I’m not currently sick and hope to remain healthy. Even so, I agree with the wisdom of our healthcare officials that it’s best I stay home and away from other people. I certainly don’t want to expose anyone else to this insidious virus. There’s a chance I could develop symptoms in the next few days, but think about how many people I could have exposed in the meantime if I didn’t know there was a chance I’m compromised. The next person might have been someone without an immune system strong enough to fight it.

I spent a long time sanitizing my car today because the dear lady who is currently ill rode with me. I didn’t mind the chore, though. It was nice outside, and my car was due for a cleaning anyway. Plus, I found a quarter under my driver’s seat. That has to be a sign of good luck, right?

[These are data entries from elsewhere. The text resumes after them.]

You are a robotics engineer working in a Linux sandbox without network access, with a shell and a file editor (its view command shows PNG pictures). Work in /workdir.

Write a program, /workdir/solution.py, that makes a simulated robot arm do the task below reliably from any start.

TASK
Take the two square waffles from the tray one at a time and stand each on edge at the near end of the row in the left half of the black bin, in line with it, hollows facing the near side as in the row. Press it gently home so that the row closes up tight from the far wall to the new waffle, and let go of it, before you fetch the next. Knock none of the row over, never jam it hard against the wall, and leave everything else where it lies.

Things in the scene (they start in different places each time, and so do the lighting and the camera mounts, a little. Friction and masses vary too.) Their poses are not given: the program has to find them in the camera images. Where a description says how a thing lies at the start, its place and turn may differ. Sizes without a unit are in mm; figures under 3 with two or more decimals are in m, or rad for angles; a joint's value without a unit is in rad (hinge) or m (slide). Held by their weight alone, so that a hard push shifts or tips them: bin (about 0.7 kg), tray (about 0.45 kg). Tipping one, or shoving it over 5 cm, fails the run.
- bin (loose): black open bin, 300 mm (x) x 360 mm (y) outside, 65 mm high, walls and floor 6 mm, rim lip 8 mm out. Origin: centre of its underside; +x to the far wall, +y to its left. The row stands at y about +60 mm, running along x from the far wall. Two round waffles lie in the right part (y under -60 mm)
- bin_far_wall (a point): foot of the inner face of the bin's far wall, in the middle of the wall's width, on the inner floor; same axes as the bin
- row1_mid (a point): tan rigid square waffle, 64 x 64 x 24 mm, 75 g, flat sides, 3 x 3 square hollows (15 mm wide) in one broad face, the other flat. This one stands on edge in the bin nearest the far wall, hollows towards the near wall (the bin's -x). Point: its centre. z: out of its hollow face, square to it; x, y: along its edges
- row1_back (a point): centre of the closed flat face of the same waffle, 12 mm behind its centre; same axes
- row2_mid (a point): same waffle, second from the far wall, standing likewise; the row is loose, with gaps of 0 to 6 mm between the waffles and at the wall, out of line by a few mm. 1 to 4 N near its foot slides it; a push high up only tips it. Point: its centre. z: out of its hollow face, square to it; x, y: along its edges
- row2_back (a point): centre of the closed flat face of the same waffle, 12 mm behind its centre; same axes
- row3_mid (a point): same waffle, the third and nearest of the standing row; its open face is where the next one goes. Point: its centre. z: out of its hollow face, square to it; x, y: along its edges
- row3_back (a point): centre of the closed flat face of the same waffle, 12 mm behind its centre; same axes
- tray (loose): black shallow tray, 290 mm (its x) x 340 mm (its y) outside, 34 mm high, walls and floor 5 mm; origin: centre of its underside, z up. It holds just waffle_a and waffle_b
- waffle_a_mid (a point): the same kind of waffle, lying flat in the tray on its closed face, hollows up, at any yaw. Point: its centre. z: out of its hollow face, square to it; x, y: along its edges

Some of my fellow authors and I were talking about the pandemic after our virtual awards ceremony last Friday. We discussed how fortunate we are that we have so many means of communication nowadays. Technology has advanced to where we have virtual meeting rooms, social media, and many ways to stay connected. We wouldn’t have been able to have our ceremony without that technology.

We also have online shopping, curbside pickup, and delivery options for our supplies. If this virus had hit us ten years ago, things would be very different. We would be calling family and friends and begging them to pick up toilet paper and toothpaste for us.

I won’t be leaving my house for the next two weeks, but I’m not concerned about running out of anything. Everything I need can be delivered to my front porch where no one has to get near me. That enables me to remain self-sufficient and not inconvenience anyone.

COVID-19 is our current reality. We must deal with it to the best of our abilities. Our scientists are working on it. Until this virus is under control, it’s up to you and me to make good decisions and do our part to stop the spread.

I wish you all good health and much happiness!